What Belongs to You

The whole essence of opera is excess; the point of it, its necessary condition, is emotion too powerful for speech, emotion that has to explode in song…

– Garth Greenwell, writing in The Guardian 

Garth Greenwell’s What Belongs to You “tells the story of a man caught between longing and resentment, unable to separate desire from danger, and faced with the impossibility of understanding those he most longs to know.” This manifests as an obsession with a hustler named Mitko, with whom the unnamed narrator begins a long, unstable, and ultimately destructive affair. The story is specific and personal, but the experience Greenwell describes is universal: the search for self and the desire to belong amidst loneliness and enduring heartbreak. 

Greenwell falls into a lineage of queer literature that reaches back through Edmund White and Jean Genet to Arthur Rimbaud. His tale is operatic in emotional scale and his writing is inherently musical, in no small part because Greenwell trained as an opera singer before becoming a writer. “Sometimes I feel that I’m writing into the shape made by a musical phrase,” he has said of his prose. “I often strive to feel the energy of a sentence in the same way a singer feels breath.” And yet for all its carefully wrought phrases, there is something direct and raw in Greenwell’s narrative: strong images that burn into your memory, connected by nourishing language and searing psychological insight. 
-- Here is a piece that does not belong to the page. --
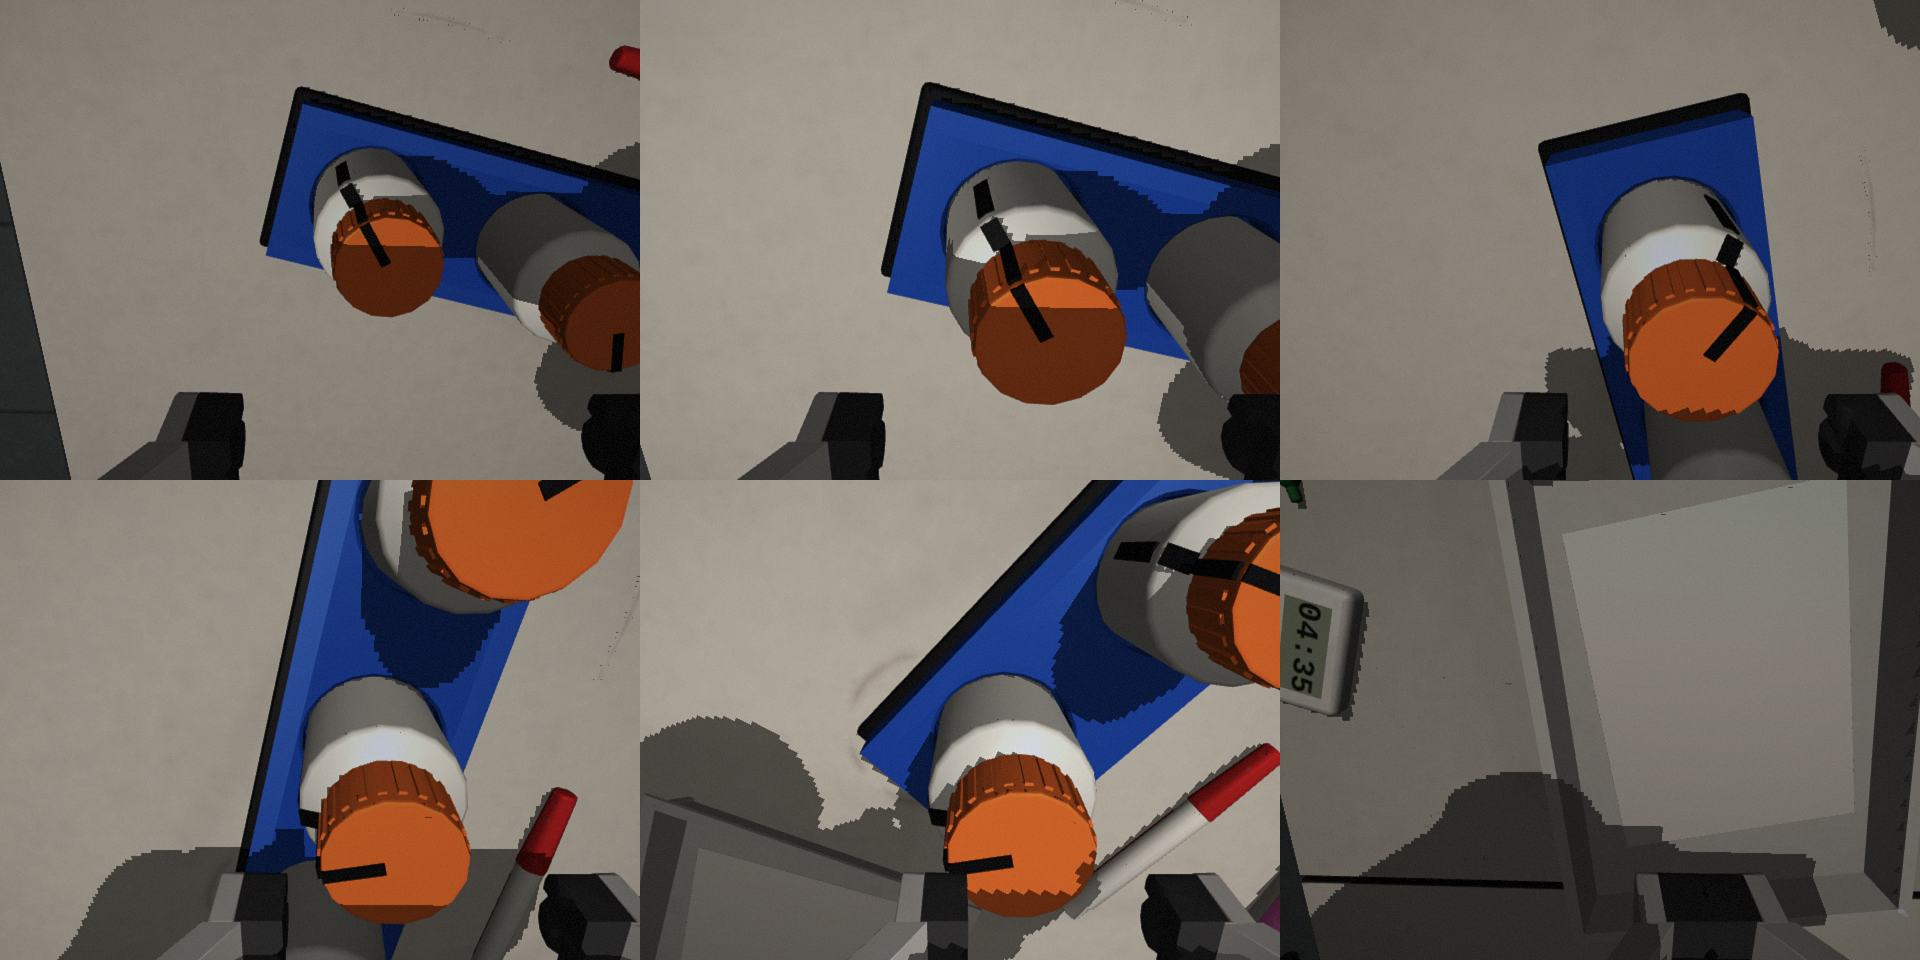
Greenwell’s writing is itself a conversation with his literary predecessors. Likewise, Little’s score looks back to look forward, channeling the white heat of Britten’s Rimbaud setting, Les Illuminations, the melancholy of Dowland, Monteverdi, Schubert, and vanitas paintings, and the startling color of Gerard Grisey’s Quatre chants pour franchir le seuil. Each of these guides the work as Little explores the kaleidoscopic sonic potential of Alarm Will Sound, tracing the work’s narrative as it blooms. What Belongs to You will seek to capture timeless pain in a new frame, as Greenwell’s text is distilled to its poetic core and presented anew as music-theatre.